The problem wasn’t too little data, but an unmanageable amount of data that needed to be consolidated into a usable format. Statistics on the overall numbers of each type of producer and grower, along with geographic region breakdowns, were collected. Interviews were conducted with individual producers, growers and key trade associations to ground the data with qualitative studies to find the meaning behind the numbers. The interviews uncovered a host of unmet agricultural needs as well as specific suggestions for future propane agriculture projects.
Commodities with similar production practices were organized around common themes and overarching findings. The research included detailed information regarding production operations, primary applications, major machines used and fuel usage. With this information, Osborn & Barr developed a production model assessing potential areas of investment. Related costs for each commodity, organic crop and livestock production were calculated.
Since organic producers represent an emerging market, a separate survey measured organic producers’ knowledge and awareness of propane agriculture applications. The operations and costs of traditional producers and growers were compared to the organic production process. Research assessed which production costs were highest across commodities and within organic production and which groups were spending the most on fuel and energy. In sum, Osborn & Barr created a robust information tool that could be categorized and viewed in numerous ways to reveal where the greatest opportunities lie.

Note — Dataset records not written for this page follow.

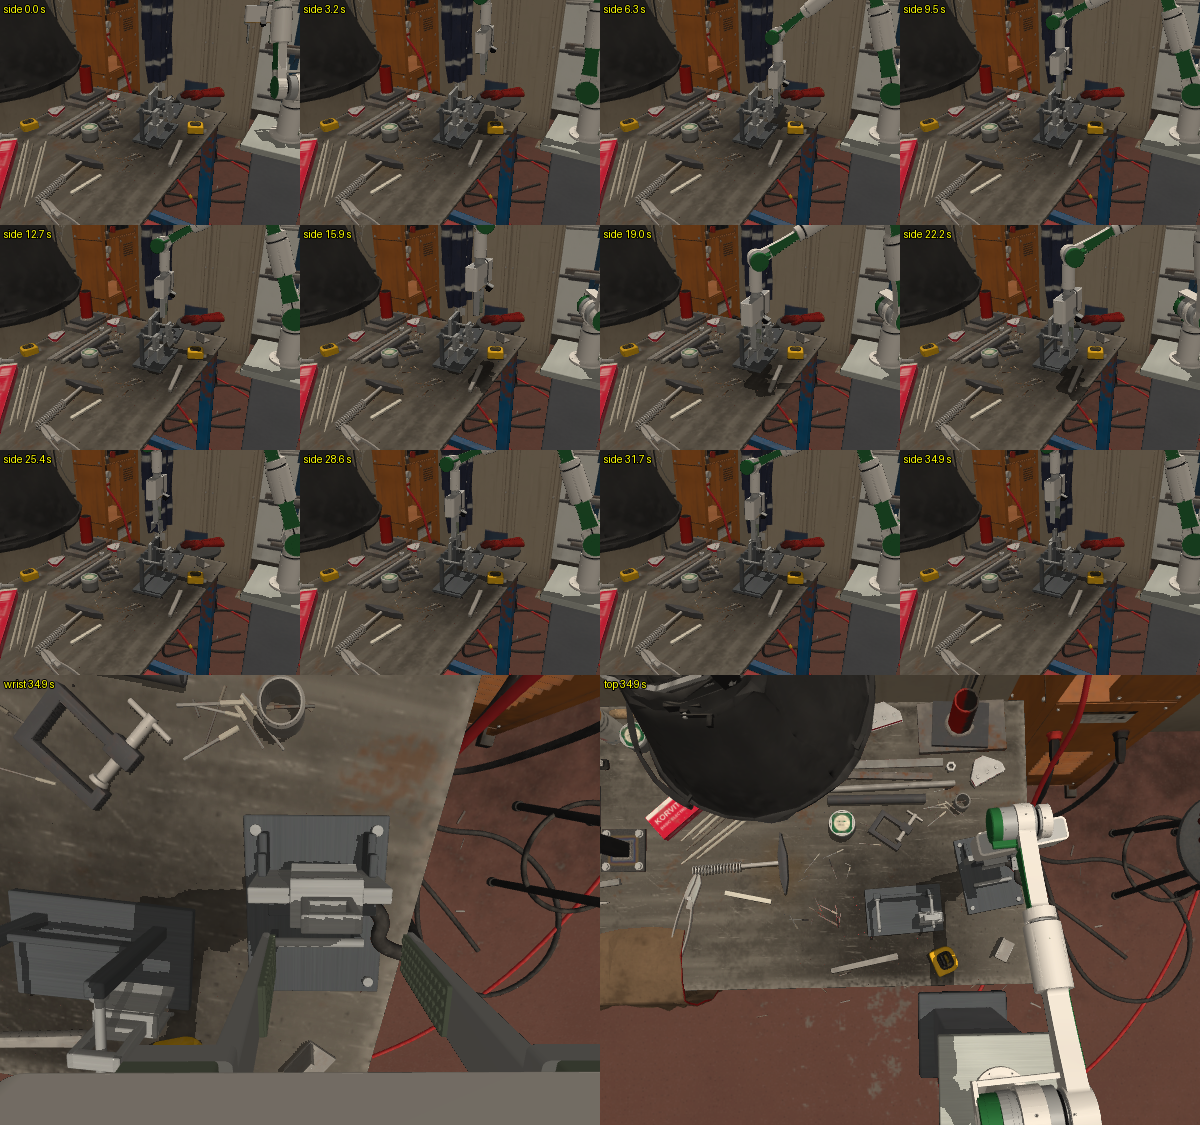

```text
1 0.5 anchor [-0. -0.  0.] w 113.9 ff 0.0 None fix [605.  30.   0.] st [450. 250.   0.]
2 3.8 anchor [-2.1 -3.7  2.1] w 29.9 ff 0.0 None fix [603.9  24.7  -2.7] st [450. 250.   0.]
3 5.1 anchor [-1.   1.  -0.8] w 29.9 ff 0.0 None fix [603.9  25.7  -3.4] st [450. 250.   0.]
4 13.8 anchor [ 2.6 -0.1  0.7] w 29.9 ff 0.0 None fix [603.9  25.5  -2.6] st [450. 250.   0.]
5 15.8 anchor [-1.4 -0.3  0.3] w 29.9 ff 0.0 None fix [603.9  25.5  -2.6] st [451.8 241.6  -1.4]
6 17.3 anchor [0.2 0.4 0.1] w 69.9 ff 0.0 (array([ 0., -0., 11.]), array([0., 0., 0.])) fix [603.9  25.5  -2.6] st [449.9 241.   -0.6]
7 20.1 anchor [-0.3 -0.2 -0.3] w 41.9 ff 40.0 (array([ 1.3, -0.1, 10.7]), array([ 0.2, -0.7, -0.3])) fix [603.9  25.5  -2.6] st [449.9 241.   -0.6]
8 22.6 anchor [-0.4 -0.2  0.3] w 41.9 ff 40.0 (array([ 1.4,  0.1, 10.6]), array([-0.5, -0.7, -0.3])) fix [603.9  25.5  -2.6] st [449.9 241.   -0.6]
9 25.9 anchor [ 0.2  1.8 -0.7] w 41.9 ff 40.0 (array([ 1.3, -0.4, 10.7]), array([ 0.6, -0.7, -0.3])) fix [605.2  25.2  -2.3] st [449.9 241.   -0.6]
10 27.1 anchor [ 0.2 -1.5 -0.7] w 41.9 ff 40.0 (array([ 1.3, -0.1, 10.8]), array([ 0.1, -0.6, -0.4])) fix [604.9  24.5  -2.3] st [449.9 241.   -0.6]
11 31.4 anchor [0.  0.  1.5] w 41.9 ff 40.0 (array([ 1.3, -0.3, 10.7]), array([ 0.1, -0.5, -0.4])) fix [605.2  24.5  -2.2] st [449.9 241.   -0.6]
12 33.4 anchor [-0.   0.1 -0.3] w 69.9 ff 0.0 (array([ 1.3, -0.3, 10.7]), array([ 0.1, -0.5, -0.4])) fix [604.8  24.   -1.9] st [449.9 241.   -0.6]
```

“As we developed the structure of the report, we did not aim to tell PERC where they should invest, but instead wanted to provide them with the appropriate information to make the best decisions,” says Jeff Whetstine, account executive, Osborn & Barr. “The research provides an educational tool that will increase AAC’s overall knowledge and understanding of the commodities, their production processes and marketplace conditions. As a result, AAC now has a tool for assessing which agricultural commodities hold the greatest potential return on investment, as well as which commodities should and should not be targeted. This tool is designed to empower AAC to make strong decisions regarding potential investments.”
From idea to reality
The in-depth quantitative and qualitative research provided by Osborn & Barr puts PERC in a better position to evaluate the likelihood of success for new or improved propane agriculture technology. The research will be the foundation for assessing marketing potential and disbursing funding for new propane projects. The next investment could be anything in any sector of the agriculture industry. Eventually, these projects will benefit the agriculture industry through new, efficient products and the propane industry through higher demand.
PERC is already putting its new knowledge to use in evaluating the potential of a project for the cotton industry.
“I think PERC will refer to this research quite often. It gives PERC the information necessary to deliver on its promise to use member funds responsibly and effectively. It’s a great stepping stone for PERC’s future in agriculture, and focuses them on really meeting the needs of producers in many commodity categories. The most exciting thing is the Propane Education & Research Council can make these ideas become a reality,” Whetstine says.
To that end, PERC has just released a request for proposals to design the technology for propane-powered weed control, one of the most frequent requests cited in the research. The technology will burn weeds between rows of crops without harming the desirable plants. Since the technology replaces herbicides, it is of particular interest to organic growers. Production of the time- and labor-saving technology could be in place in two years.